The previous two chapters took advantage of Xcode’s automatic code signing and provisioning feature. In those chapters, the goal was to submit your app for review as soon as possible, so the automatic setting made sense. This feature does a lot of heavy lifting under the hood. You didn’t have to pay much attention to certificates, entitlements, provisioning profiles or code signing.

Code signing and provisioning are among the most difficult parts of app distribution — and it’s where most developers run into issues. Even the most experienced developers routinely fiddle around with settings until they get something working, without ever understanding how the system should work.

In this chapter, you’ll learn how to do what Xcode did on your behalf so far. Automatic code signing is great, but more advanced setups require manual configuration. If something goes wrong, you’ll also want to know how the underlying system works so you can troubleshoot effectively.

A historical detour

Before diving into the underlying system, you’ll take a brief, historical detour to the 1970s. Apple’s platforms are all based on a version of Unix, the operating system famously developed at Bell Labs in the 1970s. Surprisingly, you can trace why code signing is a pain back to Unix’s original assumptions!

In Unix, a program has the same access and privileges as the user running it. This made sense back in the 1970s because you had to code and load your own programs using punched cards. But in modern times, this is not a good assumption. Nowadays, the programs you run are typically third-party apps that you didn’t write yourself.

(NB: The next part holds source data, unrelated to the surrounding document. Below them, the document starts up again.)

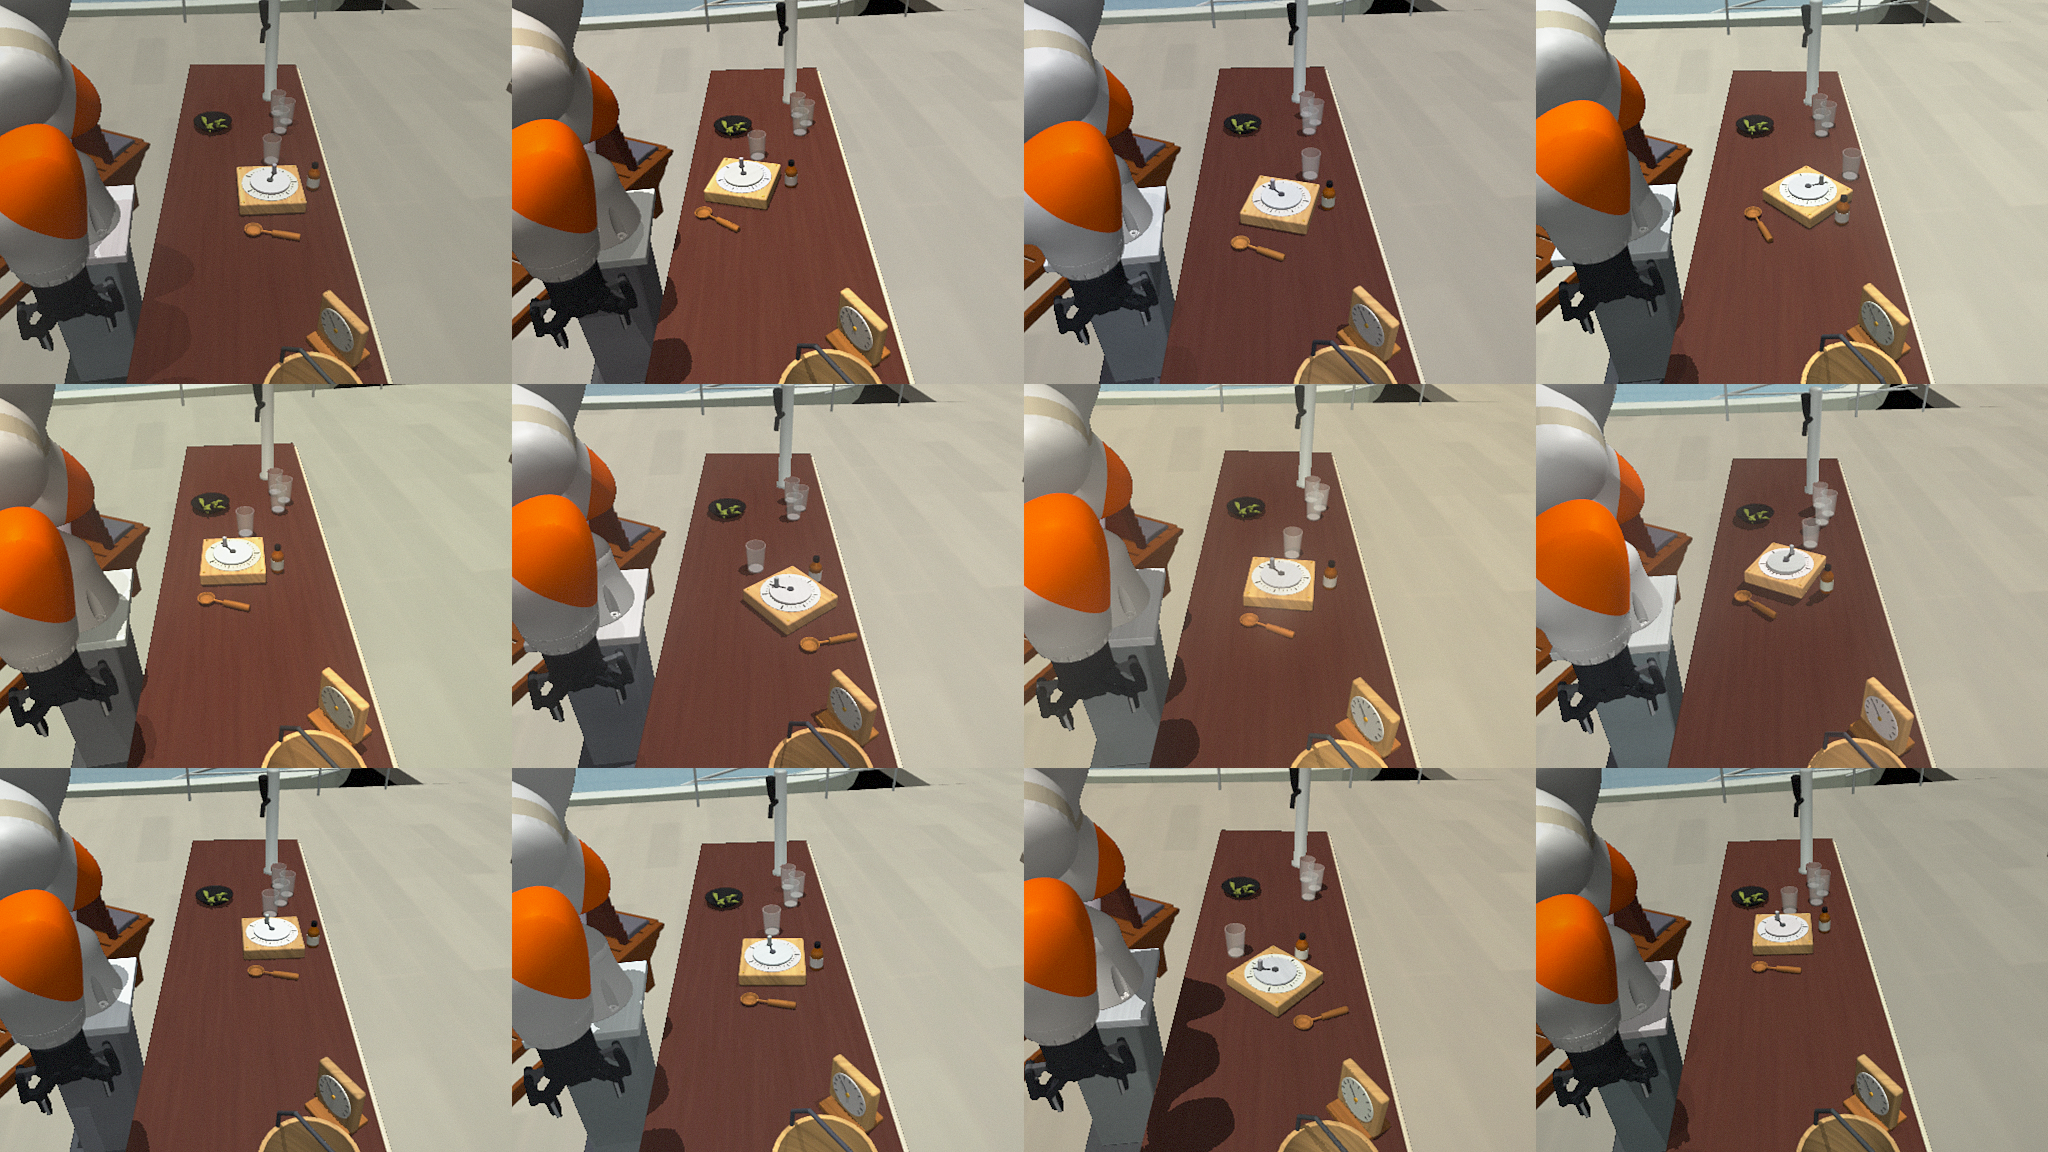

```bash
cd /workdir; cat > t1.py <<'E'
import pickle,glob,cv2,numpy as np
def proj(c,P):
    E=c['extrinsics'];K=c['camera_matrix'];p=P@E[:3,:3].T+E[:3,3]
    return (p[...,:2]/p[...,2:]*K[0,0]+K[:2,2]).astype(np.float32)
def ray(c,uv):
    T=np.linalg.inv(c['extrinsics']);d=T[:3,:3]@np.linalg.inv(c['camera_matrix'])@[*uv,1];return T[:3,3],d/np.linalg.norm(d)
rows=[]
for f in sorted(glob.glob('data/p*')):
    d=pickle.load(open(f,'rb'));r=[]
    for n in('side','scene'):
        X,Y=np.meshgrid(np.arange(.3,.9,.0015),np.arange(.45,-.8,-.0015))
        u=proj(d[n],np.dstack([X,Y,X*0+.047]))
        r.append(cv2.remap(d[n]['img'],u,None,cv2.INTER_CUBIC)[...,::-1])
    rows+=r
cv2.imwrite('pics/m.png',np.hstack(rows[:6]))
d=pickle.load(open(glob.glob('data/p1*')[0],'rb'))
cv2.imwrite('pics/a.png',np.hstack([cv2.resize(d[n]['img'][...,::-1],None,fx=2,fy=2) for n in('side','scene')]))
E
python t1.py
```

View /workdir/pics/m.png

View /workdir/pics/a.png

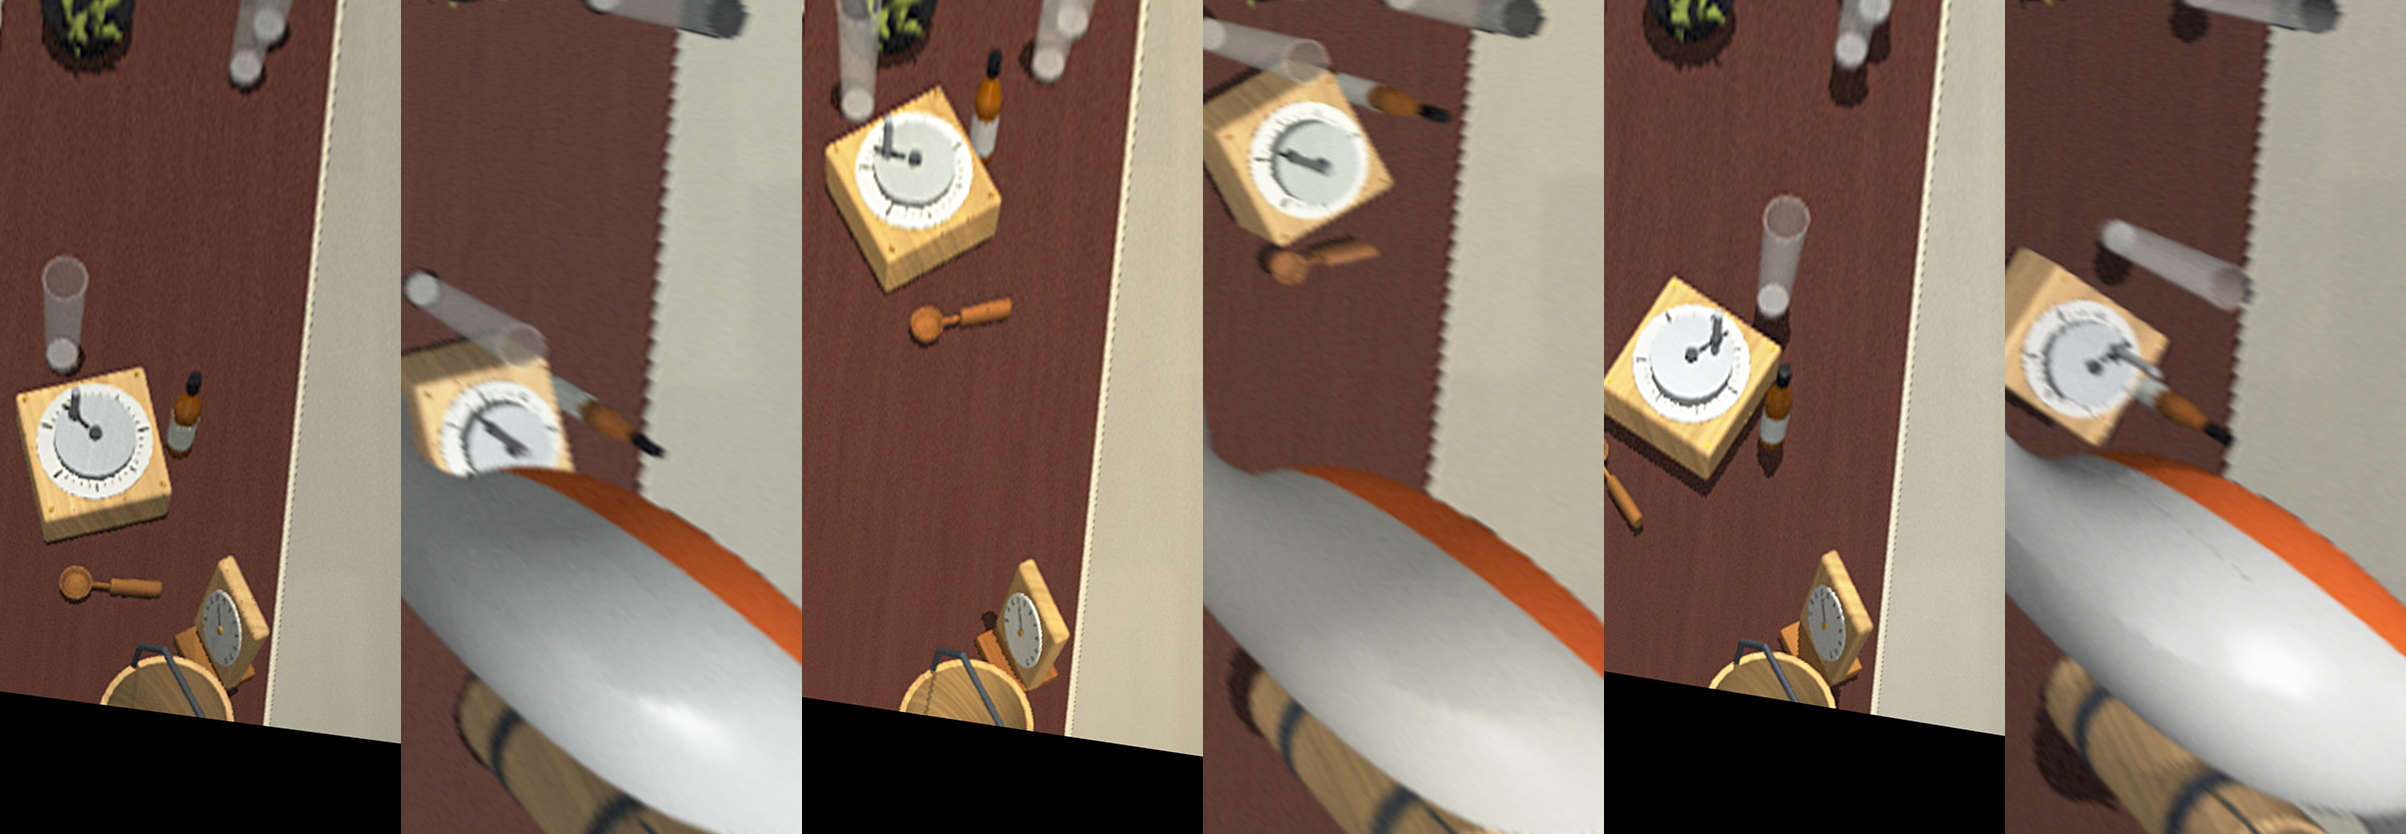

For security reasons, your apps should not have the same access as you do. Third-party apps shouldn’t have free rein over your files, data and hardware. A malicious or compromised app that can do everything you can could wreak havoc on your system.

Consider how you would handle this issue if you were Apple. What kind of system would you build to protect users from the consequences of this decades-old assumption? Are you thinking of a system that separates a user’s privileges from those of a third-party app? That kind of system would enforce a strict separation between apps and the operating system’s resources, requiring permission for everything.

If that’s what you were thinking, congratulations! That’s what Apple ended up doing. The resulting system is called App Sandbox. On iOS, iPadOS, watchOS and tvOS, apps have been sandboxed from day one. Apple later added sandboxing to macOS. In 2010, Apple announced that sandboxing would be required for all apps distributed on the macOS App Store.

Introducing App Sandbox

The term “sandbox” helps you understand the purpose of the system. You can think of each app being in a restricted, safe space of its own. By default, a sandboxed app only has access to an app-specific section of the file system, plus the data the app itself creates and saves.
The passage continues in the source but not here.